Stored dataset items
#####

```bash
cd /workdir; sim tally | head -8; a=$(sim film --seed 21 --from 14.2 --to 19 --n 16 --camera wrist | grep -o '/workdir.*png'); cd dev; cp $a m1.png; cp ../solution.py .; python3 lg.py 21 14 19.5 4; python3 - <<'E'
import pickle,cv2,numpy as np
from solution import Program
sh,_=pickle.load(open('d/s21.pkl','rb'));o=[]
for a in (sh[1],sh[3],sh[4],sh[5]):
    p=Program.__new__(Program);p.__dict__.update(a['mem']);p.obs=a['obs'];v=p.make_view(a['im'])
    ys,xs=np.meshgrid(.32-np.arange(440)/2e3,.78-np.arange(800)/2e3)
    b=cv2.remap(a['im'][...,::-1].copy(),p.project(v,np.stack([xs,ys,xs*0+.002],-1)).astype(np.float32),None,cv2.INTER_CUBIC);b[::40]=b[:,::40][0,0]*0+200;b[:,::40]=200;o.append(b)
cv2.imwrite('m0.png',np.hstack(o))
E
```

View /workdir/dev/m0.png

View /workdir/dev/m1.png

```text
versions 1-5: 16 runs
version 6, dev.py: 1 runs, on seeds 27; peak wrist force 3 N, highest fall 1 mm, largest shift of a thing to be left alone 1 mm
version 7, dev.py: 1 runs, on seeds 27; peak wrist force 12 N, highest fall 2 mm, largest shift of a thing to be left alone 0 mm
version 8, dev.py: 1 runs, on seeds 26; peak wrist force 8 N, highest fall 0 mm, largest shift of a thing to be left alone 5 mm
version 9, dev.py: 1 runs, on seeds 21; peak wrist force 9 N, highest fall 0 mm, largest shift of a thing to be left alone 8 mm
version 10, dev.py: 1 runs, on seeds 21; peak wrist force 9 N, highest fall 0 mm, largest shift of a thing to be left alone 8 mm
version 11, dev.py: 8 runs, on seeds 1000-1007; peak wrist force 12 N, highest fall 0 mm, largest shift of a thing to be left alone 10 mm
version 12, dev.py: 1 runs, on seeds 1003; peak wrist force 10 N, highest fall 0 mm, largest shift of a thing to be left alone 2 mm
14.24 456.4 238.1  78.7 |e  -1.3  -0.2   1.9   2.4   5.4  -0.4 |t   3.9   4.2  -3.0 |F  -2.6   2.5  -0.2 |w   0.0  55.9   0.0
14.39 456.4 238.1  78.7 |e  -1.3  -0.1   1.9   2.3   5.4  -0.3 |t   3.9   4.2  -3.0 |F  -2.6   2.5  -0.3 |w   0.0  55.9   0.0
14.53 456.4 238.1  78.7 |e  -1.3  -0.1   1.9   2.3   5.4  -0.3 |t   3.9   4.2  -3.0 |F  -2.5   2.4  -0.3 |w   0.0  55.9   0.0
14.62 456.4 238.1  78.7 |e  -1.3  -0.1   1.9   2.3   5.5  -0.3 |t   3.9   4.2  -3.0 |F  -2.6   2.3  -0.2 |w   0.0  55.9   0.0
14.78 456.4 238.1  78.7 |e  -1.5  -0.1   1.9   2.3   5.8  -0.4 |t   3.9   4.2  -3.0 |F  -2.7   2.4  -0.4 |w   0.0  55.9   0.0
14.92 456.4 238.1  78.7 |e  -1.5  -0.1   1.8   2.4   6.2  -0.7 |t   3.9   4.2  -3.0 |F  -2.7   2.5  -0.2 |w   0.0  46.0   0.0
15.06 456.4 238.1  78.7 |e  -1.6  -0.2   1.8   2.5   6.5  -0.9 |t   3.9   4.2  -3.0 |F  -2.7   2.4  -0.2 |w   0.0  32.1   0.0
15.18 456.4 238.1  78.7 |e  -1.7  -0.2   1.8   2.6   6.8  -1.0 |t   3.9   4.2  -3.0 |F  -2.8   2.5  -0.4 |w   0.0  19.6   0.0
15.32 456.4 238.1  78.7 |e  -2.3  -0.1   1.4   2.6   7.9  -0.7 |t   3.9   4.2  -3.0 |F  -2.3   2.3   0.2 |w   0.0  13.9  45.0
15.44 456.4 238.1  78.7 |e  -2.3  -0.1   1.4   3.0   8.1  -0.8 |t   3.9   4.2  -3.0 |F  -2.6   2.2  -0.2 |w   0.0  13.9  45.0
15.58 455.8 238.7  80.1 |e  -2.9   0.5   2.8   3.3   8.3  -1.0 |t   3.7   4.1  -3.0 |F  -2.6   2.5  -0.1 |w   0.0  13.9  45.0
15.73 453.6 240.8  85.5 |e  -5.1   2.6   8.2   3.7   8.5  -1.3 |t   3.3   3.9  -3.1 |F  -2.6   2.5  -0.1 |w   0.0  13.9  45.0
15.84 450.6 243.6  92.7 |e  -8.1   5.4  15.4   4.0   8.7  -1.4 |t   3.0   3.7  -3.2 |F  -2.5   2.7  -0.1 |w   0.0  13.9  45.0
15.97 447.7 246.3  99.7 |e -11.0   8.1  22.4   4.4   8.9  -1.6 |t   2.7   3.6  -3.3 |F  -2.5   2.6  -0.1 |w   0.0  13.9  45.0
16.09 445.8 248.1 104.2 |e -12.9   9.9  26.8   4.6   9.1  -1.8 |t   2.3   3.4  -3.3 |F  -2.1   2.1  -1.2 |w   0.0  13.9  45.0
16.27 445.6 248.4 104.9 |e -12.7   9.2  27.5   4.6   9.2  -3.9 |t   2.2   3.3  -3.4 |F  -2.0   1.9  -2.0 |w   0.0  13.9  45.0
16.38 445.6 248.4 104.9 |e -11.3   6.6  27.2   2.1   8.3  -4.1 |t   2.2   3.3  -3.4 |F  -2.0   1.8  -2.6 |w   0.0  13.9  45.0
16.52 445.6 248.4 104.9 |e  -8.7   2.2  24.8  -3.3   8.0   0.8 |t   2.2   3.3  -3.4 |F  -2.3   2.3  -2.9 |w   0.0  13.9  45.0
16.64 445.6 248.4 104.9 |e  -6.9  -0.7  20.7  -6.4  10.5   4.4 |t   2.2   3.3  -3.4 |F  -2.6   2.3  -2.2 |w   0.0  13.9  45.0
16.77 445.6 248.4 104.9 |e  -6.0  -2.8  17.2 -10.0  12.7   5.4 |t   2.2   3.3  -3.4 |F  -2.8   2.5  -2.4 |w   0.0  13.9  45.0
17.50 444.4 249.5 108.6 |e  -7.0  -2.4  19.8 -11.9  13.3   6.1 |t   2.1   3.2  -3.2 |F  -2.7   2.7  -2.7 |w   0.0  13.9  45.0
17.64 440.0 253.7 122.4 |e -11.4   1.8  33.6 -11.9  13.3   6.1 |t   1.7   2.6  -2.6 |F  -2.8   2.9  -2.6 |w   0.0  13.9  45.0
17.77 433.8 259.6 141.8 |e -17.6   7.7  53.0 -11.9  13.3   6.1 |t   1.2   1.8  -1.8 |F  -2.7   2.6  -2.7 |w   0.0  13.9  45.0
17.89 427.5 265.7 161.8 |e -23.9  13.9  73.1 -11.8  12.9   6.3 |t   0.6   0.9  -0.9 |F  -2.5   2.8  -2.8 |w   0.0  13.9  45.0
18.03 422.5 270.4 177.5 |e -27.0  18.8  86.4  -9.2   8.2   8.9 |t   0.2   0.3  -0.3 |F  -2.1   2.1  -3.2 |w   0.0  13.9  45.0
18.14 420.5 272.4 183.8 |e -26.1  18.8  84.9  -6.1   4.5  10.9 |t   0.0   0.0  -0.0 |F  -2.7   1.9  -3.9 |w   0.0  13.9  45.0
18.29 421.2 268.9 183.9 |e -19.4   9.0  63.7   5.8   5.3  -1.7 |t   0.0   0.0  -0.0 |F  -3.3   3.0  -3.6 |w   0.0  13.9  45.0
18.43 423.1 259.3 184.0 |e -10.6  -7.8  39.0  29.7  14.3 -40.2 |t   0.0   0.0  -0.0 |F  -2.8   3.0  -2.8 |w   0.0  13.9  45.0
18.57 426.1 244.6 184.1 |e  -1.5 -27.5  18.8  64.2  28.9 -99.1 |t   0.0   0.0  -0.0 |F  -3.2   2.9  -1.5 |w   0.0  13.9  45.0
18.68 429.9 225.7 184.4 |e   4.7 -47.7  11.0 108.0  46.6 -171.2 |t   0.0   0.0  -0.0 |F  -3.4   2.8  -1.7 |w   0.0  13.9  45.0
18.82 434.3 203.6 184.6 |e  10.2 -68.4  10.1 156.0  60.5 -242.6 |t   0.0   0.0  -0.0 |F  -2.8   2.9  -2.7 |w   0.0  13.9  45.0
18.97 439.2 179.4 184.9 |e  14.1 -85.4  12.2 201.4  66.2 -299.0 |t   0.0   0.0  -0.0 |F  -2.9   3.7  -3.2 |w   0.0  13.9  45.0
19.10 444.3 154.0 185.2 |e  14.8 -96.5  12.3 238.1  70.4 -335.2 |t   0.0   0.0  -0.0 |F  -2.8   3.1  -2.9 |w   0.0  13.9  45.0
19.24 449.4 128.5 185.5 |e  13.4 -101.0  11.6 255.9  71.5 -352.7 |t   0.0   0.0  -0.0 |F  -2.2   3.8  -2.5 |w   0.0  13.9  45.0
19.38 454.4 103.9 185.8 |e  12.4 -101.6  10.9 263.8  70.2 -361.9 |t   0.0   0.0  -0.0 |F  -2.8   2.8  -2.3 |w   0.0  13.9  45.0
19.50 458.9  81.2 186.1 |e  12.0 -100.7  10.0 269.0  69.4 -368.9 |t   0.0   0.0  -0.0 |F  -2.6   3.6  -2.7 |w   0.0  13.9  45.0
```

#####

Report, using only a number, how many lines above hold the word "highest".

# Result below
7